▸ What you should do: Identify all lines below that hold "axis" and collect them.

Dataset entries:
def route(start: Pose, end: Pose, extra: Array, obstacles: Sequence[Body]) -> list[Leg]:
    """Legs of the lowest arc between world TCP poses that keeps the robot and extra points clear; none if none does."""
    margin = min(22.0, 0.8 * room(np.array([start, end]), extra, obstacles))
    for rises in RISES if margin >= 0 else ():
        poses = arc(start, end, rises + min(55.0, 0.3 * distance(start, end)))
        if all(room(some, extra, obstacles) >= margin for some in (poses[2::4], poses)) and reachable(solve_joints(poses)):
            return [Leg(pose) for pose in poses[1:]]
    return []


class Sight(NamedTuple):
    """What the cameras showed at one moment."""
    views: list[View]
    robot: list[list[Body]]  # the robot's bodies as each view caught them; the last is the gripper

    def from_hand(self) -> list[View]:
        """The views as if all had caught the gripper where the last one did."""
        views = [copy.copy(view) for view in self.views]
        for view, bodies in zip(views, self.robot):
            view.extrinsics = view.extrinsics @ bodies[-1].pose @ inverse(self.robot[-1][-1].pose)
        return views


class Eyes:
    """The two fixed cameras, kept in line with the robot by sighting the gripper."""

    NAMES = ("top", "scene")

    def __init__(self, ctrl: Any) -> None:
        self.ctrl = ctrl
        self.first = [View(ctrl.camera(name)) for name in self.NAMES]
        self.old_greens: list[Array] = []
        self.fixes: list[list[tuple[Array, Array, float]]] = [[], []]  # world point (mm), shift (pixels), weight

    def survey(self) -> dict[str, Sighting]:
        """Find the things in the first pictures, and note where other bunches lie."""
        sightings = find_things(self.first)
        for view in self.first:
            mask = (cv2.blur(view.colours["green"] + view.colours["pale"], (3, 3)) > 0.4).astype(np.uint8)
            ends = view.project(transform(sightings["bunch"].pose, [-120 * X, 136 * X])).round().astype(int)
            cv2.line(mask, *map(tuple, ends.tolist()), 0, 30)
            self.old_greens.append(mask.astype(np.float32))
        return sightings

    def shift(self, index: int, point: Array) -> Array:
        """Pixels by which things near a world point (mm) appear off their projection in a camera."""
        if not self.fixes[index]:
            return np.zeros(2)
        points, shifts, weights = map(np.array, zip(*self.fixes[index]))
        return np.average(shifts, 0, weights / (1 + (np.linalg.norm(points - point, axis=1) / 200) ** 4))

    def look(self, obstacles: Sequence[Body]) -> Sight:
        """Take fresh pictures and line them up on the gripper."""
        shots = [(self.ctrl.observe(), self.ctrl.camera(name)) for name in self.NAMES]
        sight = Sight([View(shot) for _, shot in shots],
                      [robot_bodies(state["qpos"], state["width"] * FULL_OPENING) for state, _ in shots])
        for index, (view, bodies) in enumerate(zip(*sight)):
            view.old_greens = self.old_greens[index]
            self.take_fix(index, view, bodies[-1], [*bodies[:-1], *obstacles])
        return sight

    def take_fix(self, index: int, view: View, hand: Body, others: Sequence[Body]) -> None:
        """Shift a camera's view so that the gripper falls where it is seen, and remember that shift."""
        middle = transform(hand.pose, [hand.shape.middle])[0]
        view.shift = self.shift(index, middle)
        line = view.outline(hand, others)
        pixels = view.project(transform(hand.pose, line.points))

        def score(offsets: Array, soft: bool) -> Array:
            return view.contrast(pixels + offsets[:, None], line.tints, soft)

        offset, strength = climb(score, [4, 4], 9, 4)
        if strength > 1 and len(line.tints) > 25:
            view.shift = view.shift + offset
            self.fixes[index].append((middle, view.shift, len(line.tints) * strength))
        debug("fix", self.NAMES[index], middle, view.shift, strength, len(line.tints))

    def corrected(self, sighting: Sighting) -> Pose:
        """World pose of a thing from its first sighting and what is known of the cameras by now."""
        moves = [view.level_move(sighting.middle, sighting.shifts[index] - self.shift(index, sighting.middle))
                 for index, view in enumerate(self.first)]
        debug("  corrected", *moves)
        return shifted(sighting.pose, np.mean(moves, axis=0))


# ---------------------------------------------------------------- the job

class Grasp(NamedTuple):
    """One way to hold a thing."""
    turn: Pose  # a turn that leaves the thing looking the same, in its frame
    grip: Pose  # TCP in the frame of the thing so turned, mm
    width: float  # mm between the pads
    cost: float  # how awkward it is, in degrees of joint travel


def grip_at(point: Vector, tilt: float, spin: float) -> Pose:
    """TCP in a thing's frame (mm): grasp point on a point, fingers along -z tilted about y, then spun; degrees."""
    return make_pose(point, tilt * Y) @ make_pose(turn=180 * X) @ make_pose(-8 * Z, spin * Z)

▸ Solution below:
        return np.average(shifts, 0, weights / (1 + (np.linalg.norm(points - point, axis=1) / 200) ** 4))
        return shifted(sighting.pose, np.mean(moves, axis=0))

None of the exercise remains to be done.